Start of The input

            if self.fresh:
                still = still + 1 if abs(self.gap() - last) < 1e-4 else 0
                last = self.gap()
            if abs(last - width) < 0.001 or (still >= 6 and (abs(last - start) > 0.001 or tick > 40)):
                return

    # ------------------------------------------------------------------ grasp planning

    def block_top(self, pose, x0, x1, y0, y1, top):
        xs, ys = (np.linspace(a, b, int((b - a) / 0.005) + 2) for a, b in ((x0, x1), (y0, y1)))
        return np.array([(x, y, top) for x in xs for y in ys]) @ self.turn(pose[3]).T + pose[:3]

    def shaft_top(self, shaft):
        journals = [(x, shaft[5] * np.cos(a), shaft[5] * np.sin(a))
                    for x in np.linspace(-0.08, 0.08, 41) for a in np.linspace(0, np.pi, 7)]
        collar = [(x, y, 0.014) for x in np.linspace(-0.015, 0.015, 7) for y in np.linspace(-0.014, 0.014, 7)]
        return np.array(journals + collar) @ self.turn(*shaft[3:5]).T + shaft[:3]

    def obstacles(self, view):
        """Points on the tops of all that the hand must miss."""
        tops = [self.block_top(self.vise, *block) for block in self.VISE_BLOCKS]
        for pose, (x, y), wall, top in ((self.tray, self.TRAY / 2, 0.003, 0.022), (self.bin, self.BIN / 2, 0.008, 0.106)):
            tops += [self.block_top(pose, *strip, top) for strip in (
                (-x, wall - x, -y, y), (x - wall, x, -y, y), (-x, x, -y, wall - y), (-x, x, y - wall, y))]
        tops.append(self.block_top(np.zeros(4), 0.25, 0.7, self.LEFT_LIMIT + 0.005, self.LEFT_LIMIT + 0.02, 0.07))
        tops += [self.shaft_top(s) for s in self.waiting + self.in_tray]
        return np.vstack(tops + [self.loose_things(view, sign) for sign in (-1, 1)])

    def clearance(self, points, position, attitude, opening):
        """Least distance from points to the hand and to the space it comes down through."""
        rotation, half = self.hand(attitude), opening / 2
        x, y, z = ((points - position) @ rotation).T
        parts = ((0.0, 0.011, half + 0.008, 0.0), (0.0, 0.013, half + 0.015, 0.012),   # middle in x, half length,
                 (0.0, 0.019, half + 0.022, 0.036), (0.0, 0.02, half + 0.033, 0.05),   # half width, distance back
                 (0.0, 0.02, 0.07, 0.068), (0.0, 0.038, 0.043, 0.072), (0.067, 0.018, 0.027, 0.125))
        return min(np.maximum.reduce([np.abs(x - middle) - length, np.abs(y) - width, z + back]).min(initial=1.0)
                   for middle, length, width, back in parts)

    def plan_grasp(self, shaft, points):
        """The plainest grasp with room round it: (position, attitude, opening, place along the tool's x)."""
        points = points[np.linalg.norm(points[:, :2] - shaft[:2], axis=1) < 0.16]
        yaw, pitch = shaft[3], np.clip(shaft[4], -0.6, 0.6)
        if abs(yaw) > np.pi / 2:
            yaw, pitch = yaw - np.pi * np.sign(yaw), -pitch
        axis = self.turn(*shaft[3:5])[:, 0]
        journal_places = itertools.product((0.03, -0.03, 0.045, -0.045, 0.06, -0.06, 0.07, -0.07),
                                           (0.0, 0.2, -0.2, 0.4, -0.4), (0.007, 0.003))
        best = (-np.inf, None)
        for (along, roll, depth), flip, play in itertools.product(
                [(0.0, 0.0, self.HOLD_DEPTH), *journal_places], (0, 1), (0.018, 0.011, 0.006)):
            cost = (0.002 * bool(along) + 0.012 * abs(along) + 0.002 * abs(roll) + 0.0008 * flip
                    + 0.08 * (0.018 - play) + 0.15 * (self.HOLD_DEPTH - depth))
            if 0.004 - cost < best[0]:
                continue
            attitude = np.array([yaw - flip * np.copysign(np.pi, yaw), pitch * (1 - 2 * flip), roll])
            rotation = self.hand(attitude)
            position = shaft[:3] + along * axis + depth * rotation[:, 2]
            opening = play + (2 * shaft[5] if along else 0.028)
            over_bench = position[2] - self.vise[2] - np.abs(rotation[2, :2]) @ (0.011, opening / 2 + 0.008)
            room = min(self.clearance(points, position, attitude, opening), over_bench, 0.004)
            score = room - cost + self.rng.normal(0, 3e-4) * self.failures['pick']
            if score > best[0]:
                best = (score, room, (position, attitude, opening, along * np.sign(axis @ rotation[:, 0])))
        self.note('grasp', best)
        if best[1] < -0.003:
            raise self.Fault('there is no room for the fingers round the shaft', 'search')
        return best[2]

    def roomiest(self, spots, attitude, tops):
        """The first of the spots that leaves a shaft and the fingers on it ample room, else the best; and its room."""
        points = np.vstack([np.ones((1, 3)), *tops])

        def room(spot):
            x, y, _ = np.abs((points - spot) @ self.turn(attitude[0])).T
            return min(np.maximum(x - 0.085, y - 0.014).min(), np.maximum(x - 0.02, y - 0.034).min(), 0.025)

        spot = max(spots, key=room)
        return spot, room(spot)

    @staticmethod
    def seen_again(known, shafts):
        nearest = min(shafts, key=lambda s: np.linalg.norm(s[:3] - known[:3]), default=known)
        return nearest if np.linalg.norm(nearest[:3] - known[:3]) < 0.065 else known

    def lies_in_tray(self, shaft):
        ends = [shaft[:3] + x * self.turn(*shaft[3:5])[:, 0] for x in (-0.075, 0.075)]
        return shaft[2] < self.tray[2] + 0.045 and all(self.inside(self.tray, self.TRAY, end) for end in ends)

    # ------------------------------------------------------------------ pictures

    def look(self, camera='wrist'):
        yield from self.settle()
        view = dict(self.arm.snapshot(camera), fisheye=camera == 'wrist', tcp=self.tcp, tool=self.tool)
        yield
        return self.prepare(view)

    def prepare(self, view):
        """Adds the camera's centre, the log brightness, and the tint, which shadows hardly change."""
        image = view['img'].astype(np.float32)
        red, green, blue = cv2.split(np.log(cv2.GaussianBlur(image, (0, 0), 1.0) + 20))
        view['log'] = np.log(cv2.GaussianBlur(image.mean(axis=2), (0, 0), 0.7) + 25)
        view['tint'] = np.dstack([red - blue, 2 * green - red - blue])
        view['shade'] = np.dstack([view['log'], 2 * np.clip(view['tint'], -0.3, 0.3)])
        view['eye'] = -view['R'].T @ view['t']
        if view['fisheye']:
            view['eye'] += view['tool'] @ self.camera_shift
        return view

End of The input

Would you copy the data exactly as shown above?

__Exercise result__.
            if self.fresh:
                still = still + 1 if abs(self.gap() - last) < 1e-4 else 0
                last = self.gap()
            if abs(last - width) < 0.001 or (still >= 6 and (abs(last - start) > 0.001 or tick > 40)):
                return

    # ------------------------------------------------------------------ grasp planning

    def block_top(self, pose, x0, x1, y0, y1, top):
        xs, ys = (np.linspace(a, b, int((b - a) / 0.005) + 2) for a, b in ((x0, x1), (y0, y1)))
        return np.array([(x, y, top) for x in xs for y in ys]) @ self.turn(pose[3]).T + pose[:3]

    def shaft_top(self, shaft):
        journals = [(x, shaft[5] * np.cos(a), shaft[5] * np.sin(a))
                    for x in np.linspace(-0.08, 0.08, 41) for a in np.linspace(0, np.pi, 7)]
        collar = [(x, y, 0.014) for x in np.linspace(-0.015, 0.015, 7) for y in np.linspace(-0.014, 0.014, 7)]
        return np.array(journals + collar) @ self.turn(*shaft[3:5]).T + shaft[:3]

    def obstacles(self, view):
        """Points on the tops of all that the hand must miss."""
        tops = [self.block_top(self.vise, *block) for block in self.VISE_BLOCKS]
        for pose, (x, y), wall, top in ((self.tray, self.TRAY / 2, 0.003, 0.022), (self.bin, self.BIN / 2, 0.008, 0.106)):
            tops += [self.block_top(pose, *strip, top) for strip in (
                (-x, wall - x, -y, y), (x - wall, x, -y, y), (-x, x, -y, wall - y), (-x, x, y - wall, y))]
        tops.append(self.block_top(np.zeros(4), 0.25, 0.7, self.LEFT_LIMIT + 0.005, self.LEFT_LIMIT + 0.02, 0.07))
        tops += [self.shaft_top(s) for s in self.waiting + self.in_tray]
        return np.vstack(tops + [self.loose_things(view, sign) for sign in (-1, 1)])

    def clearance(self, points, position, attitude, opening):
        """Least distance from points to the hand and to the space it comes down through."""
        rotation, half = self.hand(attitude), opening / 2
        x, y, z = ((points - position) @ rotation).T
        parts = ((0.0, 0.011, half + 0.008, 0.0), (0.0, 0.013, half + 0.015, 0.012),   # middle in x, half length,
                 (0.0, 0.019, half + 0.022, 0.036), (0.0, 0.02, half + 0.033, 0.05),   # half width, distance back
                 (0.0, 0.02, 0.07, 0.068), (0.0, 0.038, 0.043, 0.072), (0.067, 0.018, 0.027, 0.125))
        return min(np.maximum.reduce([np.abs(x - middle) - length, np.abs(y) - width, z + back]).min(initial=1.0)
                   for middle, length, width, back in parts)

    def plan_grasp(self, shaft, points):
        """The plainest grasp with room round it: (position, attitude, opening, place along the tool's x)."""
        points = points[np.linalg.norm(points[:, :2] - shaft[:2], axis=1) < 0.16]
        yaw, pitch = shaft[3], np.clip(shaft[4], -0.6, 0.6)
        if abs(yaw) > np.pi / 2:
            yaw, pitch = yaw - np.pi * np.sign(yaw), -pitch
        axis = self.turn(*shaft[3:5])[:, 0]
        journal_places = itertools.product((0.03, -0.03, 0.045, -0.045, 0.06, -0.06, 0.07, -0.07),
                                           (0.0, 0.2, -0.2, 0.4, -0.4), (0.007, 0.003))
        best = (-np.inf, None)
        for (along, roll, depth), flip, play in itertools.product(
                [(0.0, 0.0, self.HOLD_DEPTH), *journal_places], (0, 1), (0.018, 0.011, 0.006)):
            cost = (0.002 * bool(along) + 0.012 * abs(along) + 0.002 * abs(roll) + 0.0008 * flip
                    + 0.08 * (0.018 - play) + 0.15 * (self.HOLD_DEPTH - depth))
            if 0.004 - cost < best[0]:
                continue
            attitude = np.array([yaw - flip * np.copysign(np.pi, yaw), pitch * (1 - 2 * flip), roll])
            rotation = self.hand(attitude)
            position = shaft[:3] + along * axis + depth * rotation[:, 2]
            opening = play + (2 * shaft[5] if along else 0.028)
            over_bench = position[2] - self.vise[2] - np.abs(rotation[2, :2]) @ (0.011, opening / 2 + 0.008)
            room = min(self.clearance(points, position, attitude, opening), over_bench, 0.004)
            score = room - cost + self.rng.normal(0, 3e-4) * self.failures['pick']
            if score > best[0]:
                best = (score, room, (position, attitude, opening, along * np.sign(axis @ rotation[:, 0])))
        self.note('grasp', best)
        if best[1] < -0.003:
            raise self.Fault('there is no room for the fingers round the shaft', 'search')
        return best[2]

    def roomiest(self, spots, attitude, tops):
        """The first of the spots that leaves a shaft and the fingers on it ample room, else the best; and its room."""
        points = np.vstack([np.ones((1, 3)), *tops])

        def room(spot):
            x, y, _ = np.abs((points - spot) @ self.turn(attitude[0])).T
            return min(np.maximum(x - 0.085, y - 0.014).min(), np.maximum(x - 0.02, y - 0.034).min(), 0.025)

        spot = max(spots, key=room)
        return spot, room(spot)

    @staticmethod
    def seen_again(known, shafts):
        nearest = min(shafts, key=lambda s: np.linalg.norm(s[:3] - known[:3]), default=known)
        return nearest if np.linalg.norm(nearest[:3] - known[:3]) < 0.065 else known

    def lies_in_tray(self, shaft):
        ends = [shaft[:3] + x * self.turn(*shaft[3:5])[:, 0] for x in (-0.075, 0.075)]
        return shaft[2] < self.tray[2] + 0.045 and all(self.inside(self.tray, self.TRAY, end) for end in ends)

    # ------------------------------------------------------------------ pictures

    def look(self, camera='wrist'):
        yield from self.settle()
        view = dict(self.arm.snapshot(camera), fisheye=camera == 'wrist', tcp=self.tcp, tool=self.tool)
        yield
        return self.prepare(view)

    def prepare(self, view):
        """Adds the camera's centre, the log brightness, and the tint, which shadows hardly change."""
        image = view['img'].astype(np.float32)
        red, green, blue = cv2.split(np.log(cv2.GaussianBlur(image, (0, 0), 1.0) + 20))
        view['log'] = np.log(cv2.GaussianBlur(image.mean(axis=2), (0, 0), 0.7) + 25)
        view['tint'] = np.dstack([red - blue, 2 * green - red - blue])
        view['shade'] = np.dstack([view['log'], 2 * np.clip(view['tint'], -0.3, 0.3)])
        view['eye'] = -view['R'].T @ view['t']
        if view['fisheye']:
            view['eye'] += view['tool'] @ self.camera_shift
        return view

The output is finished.